Monday, December 19, 2005

Feeling better

It was a good day. I'm feeling better about a lot of things. A good night of sleep helped me to put things into perspective and I'm feeling more stable today. Got some observations in at the clinic, am making headway on my Dad's scarf, and got new wiper blades for the trip home. Even made scones tonight. Sure, it sucks being lonely but it is better than staying in a relationship that tore me down more than it lifted me up. Hit a wall yesterday and finally acknowledged that I miss my ex. I miss the companionship - hell, we talked several times a day on the telephone. Even though he lived an hour away he was my near constant companion. It is strange to be single again. Matters are complicated by the strange relationship limbo that I am in with the MIB. I don't know what I want and I am pretty sure that he is equally clueless. Things would be different if we shared the same zipcode...but we don't and I don't know when that will become a reality. The thing is thinking about the MIB has allowed me to ignore the whole dating after the break-up issue. Wouldn't know how to go about dating at this point. Carrie and her gal pals made it look so easy on sex and the city. Go out for a martini and bat your eyelashes. To be honest that isn't my scene, and although I realize that you have to put yourself out there to meet people sitting at home and watching a movie is infinitely easier.
Speaking of the MIB...I know we both realize that trying to start a relationship now would be counterproductive.
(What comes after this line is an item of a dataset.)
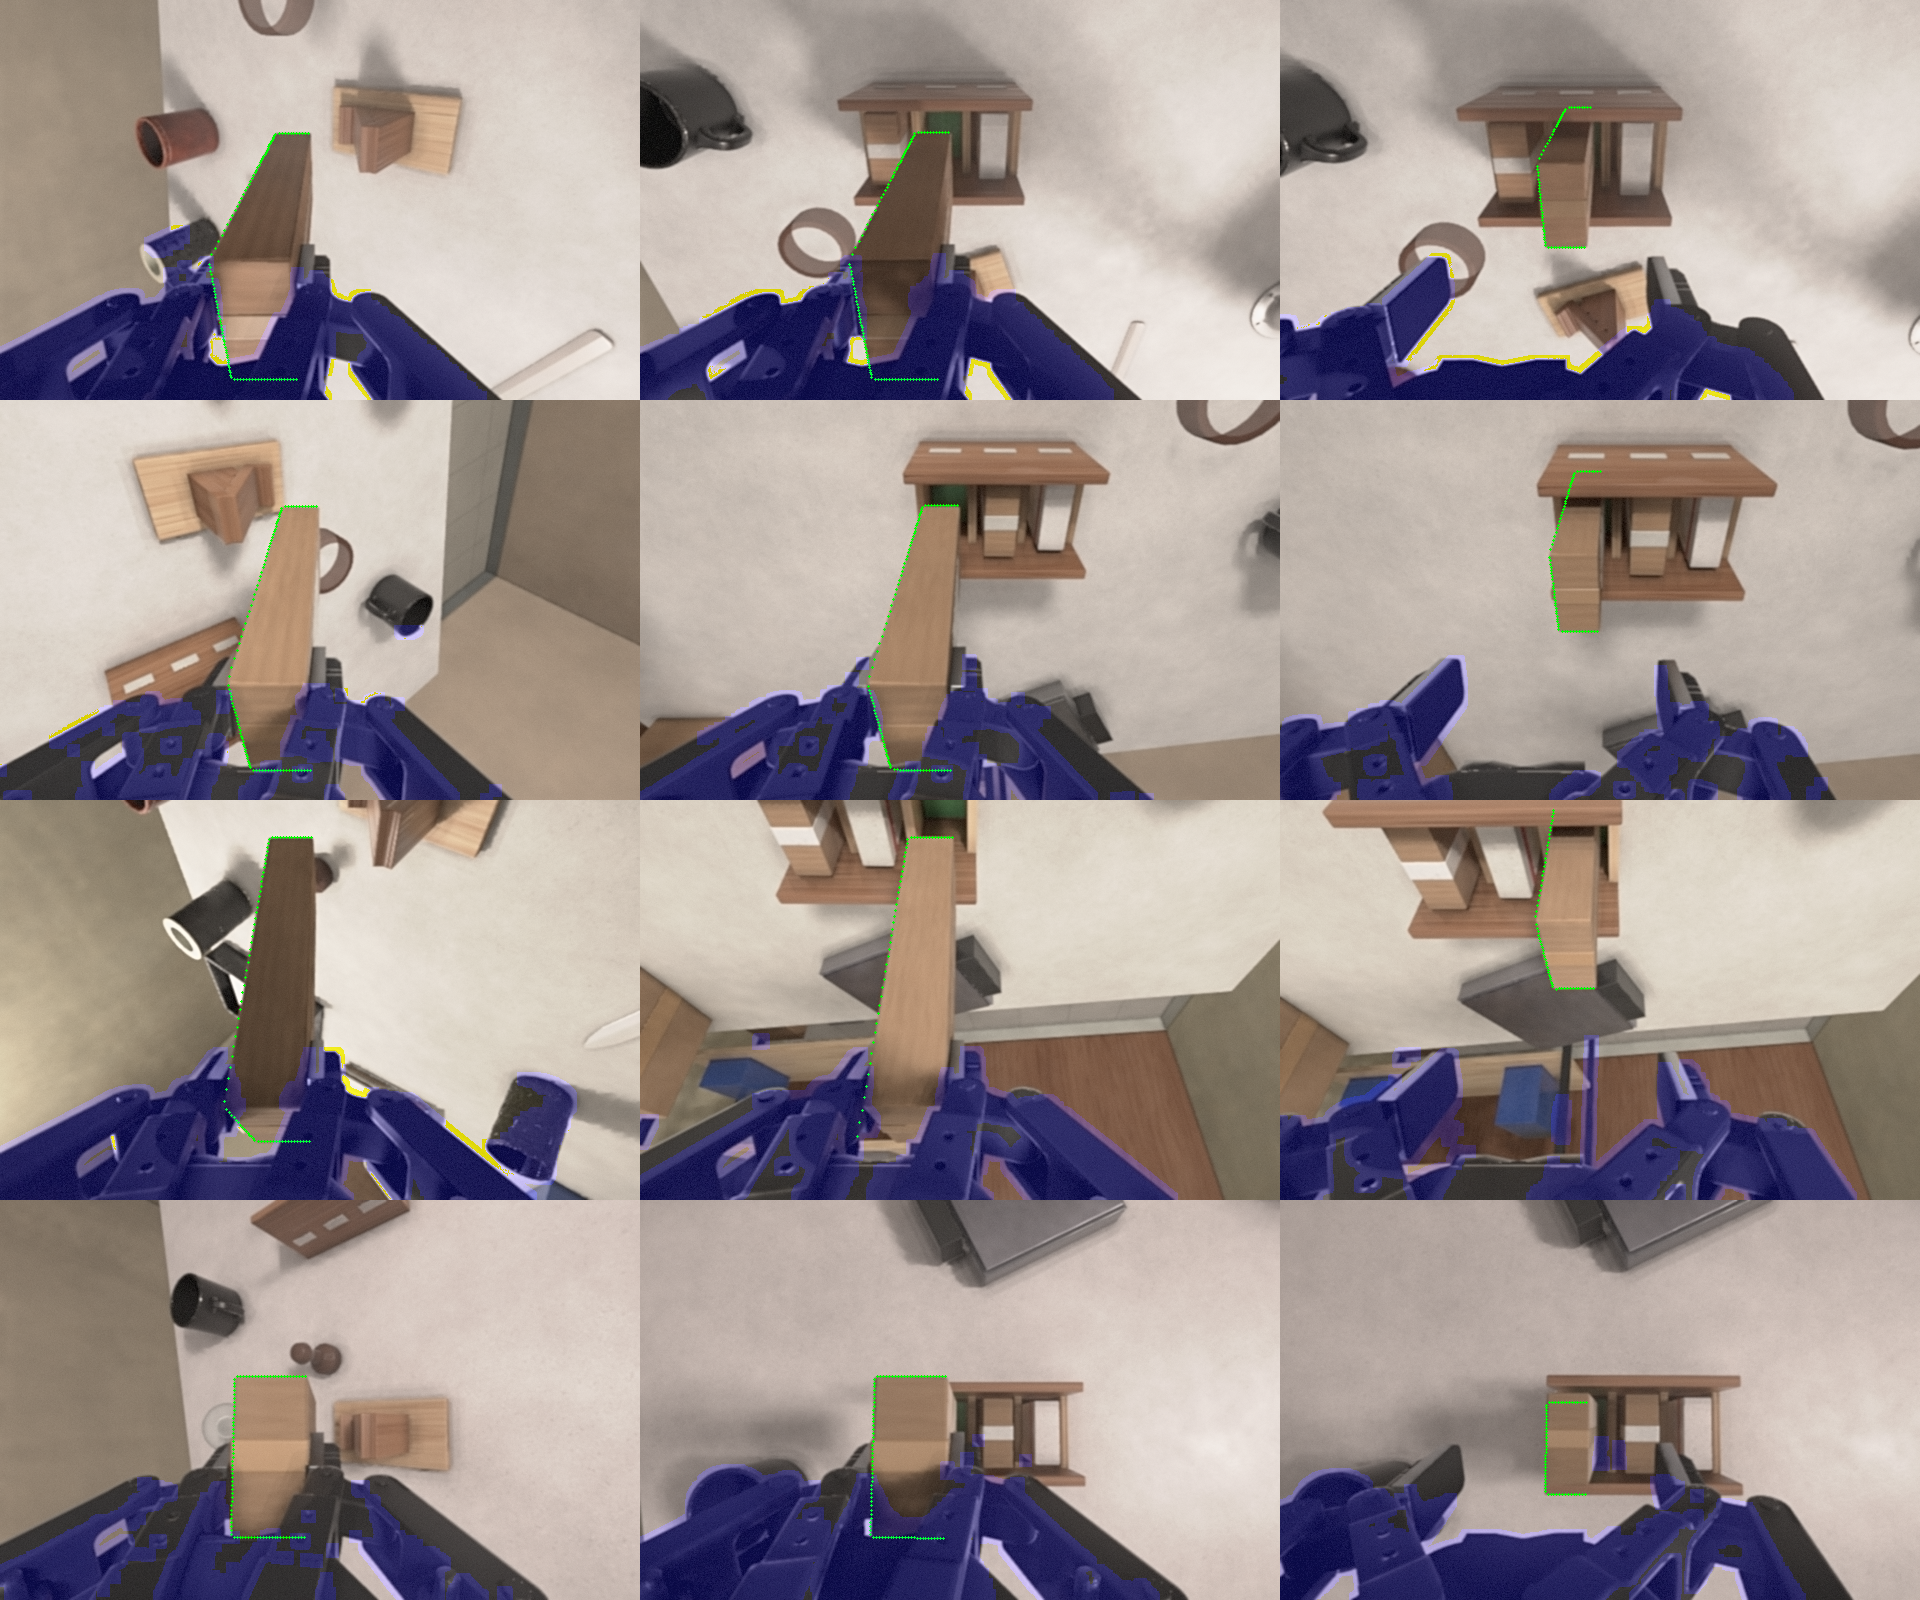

I'm not looking to get into another serious relationship with anyone right now and he has said much the same. I'm not asking him to wait patiently for me. That said it is hard to be objective when you care very much about someone. I don't begrudge him the opportunity to go out and meet girls - I just don't think I could handle hearing about them. All of this is conjecture at this point and thinking about it won't get me anywhere. I'm going to practice letting go and trusting the universe. I look forward to Thursday and after that....the future is wide open.

1 Comments:

Anonymous Anonymous said...

Welcome to Thursday then. :) Buckle up; with the Universe as your driver, anything can happen. You might even end up in Baltimore (hint hint).